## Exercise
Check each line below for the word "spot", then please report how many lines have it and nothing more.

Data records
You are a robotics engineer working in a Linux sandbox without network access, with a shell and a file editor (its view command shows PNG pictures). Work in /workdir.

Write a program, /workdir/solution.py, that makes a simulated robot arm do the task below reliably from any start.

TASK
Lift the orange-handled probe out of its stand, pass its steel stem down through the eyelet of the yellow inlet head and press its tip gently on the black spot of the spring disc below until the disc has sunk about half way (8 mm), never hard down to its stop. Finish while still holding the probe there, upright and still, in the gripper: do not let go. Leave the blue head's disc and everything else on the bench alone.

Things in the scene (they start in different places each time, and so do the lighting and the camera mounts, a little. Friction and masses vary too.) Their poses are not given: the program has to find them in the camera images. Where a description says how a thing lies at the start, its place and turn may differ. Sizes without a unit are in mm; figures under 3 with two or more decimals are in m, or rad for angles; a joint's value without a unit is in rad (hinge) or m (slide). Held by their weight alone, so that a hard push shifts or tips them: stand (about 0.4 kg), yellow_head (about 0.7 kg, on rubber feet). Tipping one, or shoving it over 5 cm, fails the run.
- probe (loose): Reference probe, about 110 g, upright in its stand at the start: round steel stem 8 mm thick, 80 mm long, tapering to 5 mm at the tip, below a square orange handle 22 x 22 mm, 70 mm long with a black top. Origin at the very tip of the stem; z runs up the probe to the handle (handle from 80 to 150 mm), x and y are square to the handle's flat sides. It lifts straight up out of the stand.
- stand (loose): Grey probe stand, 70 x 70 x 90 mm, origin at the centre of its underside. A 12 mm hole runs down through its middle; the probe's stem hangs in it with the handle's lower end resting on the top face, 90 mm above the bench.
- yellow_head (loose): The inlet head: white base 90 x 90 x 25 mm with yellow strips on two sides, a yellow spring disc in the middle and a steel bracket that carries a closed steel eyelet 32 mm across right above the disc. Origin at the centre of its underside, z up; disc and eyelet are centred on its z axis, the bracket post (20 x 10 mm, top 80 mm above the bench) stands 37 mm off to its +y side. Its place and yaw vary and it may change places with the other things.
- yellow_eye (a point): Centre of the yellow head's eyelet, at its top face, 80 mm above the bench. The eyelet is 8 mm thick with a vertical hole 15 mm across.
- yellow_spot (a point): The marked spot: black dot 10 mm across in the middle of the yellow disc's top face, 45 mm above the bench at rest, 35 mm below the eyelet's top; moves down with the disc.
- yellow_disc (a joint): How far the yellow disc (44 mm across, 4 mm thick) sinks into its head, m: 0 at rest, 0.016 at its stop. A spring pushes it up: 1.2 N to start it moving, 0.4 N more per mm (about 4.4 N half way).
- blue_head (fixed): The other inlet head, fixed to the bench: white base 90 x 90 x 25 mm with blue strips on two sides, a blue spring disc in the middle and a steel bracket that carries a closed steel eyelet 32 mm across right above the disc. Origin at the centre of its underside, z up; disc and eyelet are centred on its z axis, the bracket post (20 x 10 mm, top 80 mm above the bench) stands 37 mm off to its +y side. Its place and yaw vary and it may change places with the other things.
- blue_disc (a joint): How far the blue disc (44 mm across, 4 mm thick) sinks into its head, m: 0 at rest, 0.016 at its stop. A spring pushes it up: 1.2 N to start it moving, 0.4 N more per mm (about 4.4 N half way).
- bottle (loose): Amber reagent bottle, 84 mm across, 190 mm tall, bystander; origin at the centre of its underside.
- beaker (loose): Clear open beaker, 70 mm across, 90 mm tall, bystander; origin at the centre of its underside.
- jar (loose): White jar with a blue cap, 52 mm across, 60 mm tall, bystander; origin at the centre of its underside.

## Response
2